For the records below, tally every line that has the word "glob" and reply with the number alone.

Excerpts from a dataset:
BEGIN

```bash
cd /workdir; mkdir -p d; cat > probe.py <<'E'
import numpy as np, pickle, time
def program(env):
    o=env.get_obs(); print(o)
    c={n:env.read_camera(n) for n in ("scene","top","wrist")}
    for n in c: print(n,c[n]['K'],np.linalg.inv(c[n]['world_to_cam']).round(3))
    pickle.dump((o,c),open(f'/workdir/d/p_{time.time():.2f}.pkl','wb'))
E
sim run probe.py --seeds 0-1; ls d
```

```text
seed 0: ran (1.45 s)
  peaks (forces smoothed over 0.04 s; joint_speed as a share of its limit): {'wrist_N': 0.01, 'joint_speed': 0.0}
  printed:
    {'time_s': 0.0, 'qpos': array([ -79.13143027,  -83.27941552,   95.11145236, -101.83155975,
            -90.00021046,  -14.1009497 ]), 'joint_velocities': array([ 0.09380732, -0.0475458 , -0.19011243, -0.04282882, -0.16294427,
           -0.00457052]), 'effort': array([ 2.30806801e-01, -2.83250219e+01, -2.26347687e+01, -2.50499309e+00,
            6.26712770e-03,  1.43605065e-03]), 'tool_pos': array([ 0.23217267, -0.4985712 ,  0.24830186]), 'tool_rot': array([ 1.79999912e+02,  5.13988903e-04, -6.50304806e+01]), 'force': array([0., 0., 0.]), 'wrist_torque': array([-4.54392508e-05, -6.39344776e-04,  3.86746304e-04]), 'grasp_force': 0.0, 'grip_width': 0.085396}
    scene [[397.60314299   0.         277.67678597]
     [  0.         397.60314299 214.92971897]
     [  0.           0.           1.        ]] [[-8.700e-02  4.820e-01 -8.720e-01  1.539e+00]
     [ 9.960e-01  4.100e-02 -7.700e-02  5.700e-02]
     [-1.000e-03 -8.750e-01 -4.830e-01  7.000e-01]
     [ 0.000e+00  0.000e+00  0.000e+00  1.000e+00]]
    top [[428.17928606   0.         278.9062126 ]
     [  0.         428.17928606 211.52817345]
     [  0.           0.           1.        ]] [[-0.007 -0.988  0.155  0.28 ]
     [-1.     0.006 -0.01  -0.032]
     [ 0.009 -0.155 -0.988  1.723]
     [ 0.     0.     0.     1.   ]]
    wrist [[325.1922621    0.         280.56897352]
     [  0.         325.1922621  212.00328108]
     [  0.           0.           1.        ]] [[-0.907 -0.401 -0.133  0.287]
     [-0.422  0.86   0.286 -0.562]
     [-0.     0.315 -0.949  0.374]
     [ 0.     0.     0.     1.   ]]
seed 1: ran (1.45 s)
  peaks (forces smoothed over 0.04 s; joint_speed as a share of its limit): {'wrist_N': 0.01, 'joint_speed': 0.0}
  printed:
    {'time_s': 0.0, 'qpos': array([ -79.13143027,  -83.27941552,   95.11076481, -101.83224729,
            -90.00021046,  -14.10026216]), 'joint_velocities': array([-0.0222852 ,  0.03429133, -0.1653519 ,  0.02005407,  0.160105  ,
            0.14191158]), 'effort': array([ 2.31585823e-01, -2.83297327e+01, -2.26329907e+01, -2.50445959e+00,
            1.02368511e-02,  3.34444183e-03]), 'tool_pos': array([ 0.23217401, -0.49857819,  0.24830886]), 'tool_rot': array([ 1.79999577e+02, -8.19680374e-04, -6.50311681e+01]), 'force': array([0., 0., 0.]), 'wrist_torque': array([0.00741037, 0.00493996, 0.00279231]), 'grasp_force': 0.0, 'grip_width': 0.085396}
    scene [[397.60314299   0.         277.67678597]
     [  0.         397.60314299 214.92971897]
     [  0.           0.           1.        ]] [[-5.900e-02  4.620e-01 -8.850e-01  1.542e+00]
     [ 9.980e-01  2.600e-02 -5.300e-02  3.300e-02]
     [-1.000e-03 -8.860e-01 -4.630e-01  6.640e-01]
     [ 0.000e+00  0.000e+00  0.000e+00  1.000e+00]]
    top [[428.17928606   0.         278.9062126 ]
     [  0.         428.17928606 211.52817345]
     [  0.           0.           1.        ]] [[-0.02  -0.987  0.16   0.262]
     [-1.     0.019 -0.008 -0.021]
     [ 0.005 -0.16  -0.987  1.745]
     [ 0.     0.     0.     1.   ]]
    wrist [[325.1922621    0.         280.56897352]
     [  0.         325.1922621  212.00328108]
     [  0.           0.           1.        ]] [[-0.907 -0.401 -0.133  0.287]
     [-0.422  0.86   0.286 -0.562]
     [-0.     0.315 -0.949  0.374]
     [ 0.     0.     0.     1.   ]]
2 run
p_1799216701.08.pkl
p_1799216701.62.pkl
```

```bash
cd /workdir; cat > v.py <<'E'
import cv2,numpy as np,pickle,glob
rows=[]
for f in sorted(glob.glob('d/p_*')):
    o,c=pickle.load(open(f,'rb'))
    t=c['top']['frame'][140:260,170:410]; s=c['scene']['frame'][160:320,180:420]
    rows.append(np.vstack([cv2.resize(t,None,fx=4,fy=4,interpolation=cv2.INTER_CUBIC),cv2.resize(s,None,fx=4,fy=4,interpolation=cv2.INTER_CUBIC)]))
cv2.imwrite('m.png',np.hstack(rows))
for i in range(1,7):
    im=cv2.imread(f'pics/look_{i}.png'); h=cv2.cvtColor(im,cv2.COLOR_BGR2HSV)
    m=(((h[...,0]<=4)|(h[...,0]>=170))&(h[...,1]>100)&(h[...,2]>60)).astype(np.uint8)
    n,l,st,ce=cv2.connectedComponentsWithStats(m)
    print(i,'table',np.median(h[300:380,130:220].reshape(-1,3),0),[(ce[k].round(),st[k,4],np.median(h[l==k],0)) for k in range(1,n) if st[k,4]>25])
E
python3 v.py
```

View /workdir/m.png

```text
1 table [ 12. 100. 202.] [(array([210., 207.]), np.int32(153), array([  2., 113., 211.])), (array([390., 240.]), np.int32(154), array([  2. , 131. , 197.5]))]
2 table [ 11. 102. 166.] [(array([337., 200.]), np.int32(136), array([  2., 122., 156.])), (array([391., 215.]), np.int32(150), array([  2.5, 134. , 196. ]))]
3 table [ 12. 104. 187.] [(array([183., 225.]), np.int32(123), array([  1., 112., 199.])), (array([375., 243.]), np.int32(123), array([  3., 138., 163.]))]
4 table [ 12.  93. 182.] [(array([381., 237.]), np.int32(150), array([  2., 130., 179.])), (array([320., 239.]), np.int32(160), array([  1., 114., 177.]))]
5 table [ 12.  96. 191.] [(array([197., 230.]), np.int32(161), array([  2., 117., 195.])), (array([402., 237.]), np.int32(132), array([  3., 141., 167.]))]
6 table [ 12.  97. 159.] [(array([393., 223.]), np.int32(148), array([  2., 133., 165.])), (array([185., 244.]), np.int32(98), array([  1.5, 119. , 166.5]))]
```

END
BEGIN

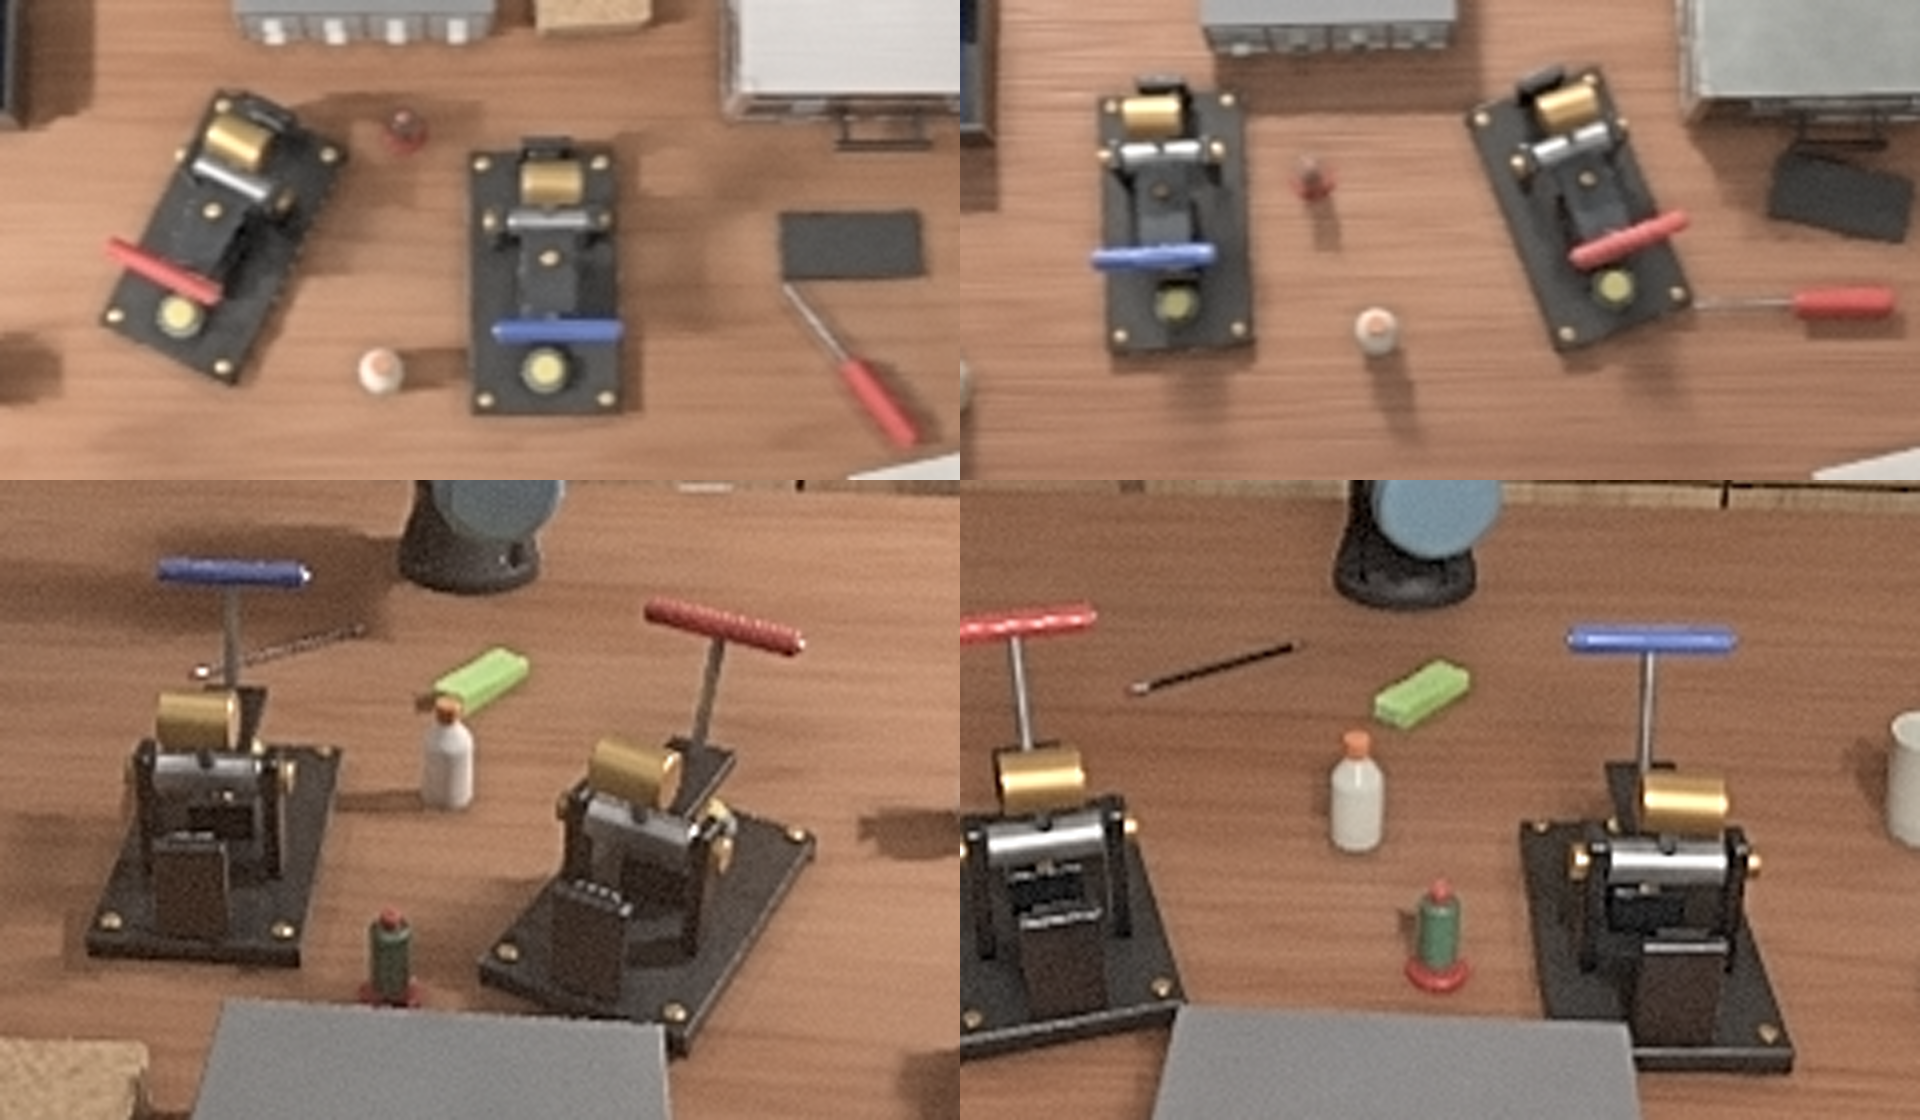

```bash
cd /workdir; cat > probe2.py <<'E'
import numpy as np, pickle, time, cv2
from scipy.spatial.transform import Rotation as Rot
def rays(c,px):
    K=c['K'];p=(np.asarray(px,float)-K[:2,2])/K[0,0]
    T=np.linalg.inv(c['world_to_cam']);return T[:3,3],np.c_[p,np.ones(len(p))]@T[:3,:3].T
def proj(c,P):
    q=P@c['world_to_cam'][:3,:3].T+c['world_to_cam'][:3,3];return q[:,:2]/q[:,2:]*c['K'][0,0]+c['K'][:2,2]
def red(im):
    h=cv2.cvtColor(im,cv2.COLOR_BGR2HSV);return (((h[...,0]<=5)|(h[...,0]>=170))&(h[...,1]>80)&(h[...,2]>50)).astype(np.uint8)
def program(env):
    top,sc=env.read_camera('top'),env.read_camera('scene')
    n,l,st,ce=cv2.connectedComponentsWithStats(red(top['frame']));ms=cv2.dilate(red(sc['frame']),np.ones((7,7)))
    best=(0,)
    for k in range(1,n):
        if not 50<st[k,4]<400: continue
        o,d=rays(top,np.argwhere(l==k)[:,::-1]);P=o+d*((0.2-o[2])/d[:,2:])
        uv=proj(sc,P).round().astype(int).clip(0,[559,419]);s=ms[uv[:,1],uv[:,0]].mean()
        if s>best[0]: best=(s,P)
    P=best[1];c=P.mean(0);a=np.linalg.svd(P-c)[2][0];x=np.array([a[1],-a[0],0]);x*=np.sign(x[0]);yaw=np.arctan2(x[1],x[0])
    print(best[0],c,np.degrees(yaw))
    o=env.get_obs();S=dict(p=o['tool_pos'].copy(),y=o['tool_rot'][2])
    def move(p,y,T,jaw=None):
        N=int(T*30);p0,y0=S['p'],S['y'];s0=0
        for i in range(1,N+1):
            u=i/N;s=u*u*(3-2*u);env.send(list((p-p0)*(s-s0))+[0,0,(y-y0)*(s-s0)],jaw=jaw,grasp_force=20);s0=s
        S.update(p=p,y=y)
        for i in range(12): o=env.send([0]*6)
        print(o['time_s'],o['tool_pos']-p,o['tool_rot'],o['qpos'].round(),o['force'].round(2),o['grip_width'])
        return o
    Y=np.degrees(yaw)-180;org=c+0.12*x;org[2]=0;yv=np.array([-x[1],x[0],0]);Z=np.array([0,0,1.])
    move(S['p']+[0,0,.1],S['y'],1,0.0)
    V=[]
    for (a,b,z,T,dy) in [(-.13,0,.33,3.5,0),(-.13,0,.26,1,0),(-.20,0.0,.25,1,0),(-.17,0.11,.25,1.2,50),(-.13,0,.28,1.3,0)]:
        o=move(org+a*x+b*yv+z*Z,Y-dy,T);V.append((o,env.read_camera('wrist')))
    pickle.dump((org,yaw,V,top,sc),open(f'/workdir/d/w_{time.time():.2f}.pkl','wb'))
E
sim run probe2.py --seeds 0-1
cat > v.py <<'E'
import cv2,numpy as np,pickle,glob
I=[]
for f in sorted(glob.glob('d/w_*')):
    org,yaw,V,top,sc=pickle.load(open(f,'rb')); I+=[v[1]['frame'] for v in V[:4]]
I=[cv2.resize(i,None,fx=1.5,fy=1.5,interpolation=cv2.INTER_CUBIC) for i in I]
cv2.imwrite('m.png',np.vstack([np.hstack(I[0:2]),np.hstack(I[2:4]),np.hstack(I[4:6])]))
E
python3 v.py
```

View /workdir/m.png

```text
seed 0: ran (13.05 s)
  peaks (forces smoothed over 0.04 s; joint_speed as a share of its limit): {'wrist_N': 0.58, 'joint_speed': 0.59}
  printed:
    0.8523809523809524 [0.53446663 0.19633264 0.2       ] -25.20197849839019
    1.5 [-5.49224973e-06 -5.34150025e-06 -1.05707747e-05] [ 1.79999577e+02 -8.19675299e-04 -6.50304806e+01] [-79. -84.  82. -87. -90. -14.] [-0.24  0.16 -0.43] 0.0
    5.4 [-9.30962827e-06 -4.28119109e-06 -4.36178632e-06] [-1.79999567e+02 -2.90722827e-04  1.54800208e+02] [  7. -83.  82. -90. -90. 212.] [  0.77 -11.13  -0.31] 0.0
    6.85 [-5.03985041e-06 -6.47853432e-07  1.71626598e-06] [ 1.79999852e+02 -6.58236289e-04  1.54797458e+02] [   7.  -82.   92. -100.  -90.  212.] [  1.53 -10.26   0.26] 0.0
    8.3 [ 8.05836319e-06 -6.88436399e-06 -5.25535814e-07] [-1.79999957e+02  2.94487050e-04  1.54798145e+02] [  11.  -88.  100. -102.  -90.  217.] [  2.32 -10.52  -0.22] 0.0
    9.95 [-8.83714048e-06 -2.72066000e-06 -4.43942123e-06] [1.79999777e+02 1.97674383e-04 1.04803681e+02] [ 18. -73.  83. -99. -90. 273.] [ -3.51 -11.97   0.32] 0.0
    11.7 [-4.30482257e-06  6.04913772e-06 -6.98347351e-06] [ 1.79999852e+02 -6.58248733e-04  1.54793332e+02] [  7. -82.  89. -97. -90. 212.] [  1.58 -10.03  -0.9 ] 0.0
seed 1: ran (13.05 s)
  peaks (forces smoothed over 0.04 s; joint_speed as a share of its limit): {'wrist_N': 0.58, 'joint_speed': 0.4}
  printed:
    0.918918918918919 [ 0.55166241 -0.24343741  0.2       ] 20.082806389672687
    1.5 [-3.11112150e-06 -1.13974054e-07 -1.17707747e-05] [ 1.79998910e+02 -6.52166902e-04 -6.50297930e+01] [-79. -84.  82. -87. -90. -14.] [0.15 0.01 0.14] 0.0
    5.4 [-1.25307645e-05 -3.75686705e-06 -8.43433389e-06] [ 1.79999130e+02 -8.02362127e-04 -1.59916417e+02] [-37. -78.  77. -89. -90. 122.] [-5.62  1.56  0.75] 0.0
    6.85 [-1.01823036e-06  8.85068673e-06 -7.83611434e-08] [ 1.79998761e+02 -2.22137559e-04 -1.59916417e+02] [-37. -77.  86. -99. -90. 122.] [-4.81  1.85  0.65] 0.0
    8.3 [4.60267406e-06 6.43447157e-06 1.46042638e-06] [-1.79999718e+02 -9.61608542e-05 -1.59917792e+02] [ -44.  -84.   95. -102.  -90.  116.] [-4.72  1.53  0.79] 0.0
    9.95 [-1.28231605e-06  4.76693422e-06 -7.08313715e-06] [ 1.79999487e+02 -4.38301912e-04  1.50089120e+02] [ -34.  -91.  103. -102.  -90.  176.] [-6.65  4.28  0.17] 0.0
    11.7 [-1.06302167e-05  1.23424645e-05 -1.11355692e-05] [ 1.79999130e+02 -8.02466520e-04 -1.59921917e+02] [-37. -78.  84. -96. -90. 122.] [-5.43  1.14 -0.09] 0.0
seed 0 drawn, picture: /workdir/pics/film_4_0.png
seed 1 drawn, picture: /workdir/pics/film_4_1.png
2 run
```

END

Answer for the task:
4